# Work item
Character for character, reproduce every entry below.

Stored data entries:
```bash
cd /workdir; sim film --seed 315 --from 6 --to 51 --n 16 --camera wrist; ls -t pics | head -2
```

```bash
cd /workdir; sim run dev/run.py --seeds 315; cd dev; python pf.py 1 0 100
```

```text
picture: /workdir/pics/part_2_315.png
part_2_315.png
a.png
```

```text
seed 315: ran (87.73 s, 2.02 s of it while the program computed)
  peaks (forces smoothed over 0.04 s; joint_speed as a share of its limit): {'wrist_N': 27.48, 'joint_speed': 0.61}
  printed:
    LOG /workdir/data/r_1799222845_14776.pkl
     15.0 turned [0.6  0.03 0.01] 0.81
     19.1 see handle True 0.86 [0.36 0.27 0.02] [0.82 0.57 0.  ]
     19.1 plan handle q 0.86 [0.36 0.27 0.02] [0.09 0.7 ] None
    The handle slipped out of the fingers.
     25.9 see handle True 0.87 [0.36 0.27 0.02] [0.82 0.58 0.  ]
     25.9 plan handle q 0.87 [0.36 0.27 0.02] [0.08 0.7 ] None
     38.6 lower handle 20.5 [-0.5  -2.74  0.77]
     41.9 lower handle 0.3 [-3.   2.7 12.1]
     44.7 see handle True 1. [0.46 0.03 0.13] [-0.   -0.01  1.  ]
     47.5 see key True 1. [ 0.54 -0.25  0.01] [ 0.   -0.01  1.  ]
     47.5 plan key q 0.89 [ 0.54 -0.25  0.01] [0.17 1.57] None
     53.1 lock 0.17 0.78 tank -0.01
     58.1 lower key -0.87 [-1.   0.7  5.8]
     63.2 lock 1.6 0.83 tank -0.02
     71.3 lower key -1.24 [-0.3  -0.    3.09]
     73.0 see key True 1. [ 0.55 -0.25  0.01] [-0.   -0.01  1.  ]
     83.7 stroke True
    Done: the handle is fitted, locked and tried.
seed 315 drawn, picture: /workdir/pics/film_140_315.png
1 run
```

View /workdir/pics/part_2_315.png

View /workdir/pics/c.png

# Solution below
```bash
cd /workdir; sim film --seed 315 --from 6 --to 51 --n 16 --camera wrist; ls -t pics | head -2
```

```bash
cd /workdir; sim run dev/run.py --seeds 315; cd dev; python pf.py 1 0 100
```

```text
picture: /workdir/pics/part_2_315.png
part_2_315.png
a.png
```

```text
seed 315: ran (87.73 s, 2.02 s of it while the program computed)
  peaks (forces smoothed over 0.04 s; joint_speed as a share of its limit): {'wrist_N': 27.48, 'joint_speed': 0.61}
  printed:
    LOG /workdir/data/r_1799222845_14776.pkl
     15.0 turned [0.6  0.03 0.01] 0.81
     19.1 see handle True 0.86 [0.36 0.27 0.02] [0.82 0.57 0.  ]
     19.1 plan handle q 0.86 [0.36 0.27 0.02] [0.09 0.7 ] None
    The handle slipped out of the fingers.
     25.9 see handle True 0.87 [0.36 0.27 0.02] [0.82 0.58 0.  ]
     25.9 plan handle q 0.87 [0.36 0.27 0.02] [0.08 0.7 ] None
     38.6 lower handle 20.5 [-0.5  -2.74  0.77]
     41.9 lower handle 0.3 [-3.   2.7 12.1]
     44.7 see handle True 1. [0.46 0.03 0.13] [-0.   -0.01  1.  ]
     47.5 see key True 1. [ 0.54 -0.25  0.01] [ 0.   -0.01  1.  ]
     47.5 plan key q 0.89 [ 0.54 -0.25  0.01] [0.17 1.57] None
     53.1 lock 0.17 0.78 tank -0.01
     58.1 lower key -0.87 [-1.   0.7  5.8]
     63.2 lock 1.6 0.83 tank -0.02
     71.3 lower key -1.24 [-0.3  -0.    3.09]
     73.0 see key True 1. [ 0.55 -0.25  0.01] [-0.   -0.01  1.  ]
     83.7 stroke True
    Done: the handle is fitted, locked and tried.
seed 315 drawn, picture: /workdir/pics/film_140_315.png
1 run
```

View /workdir/pics/part_2_315.png

View /workdir/pics/c.png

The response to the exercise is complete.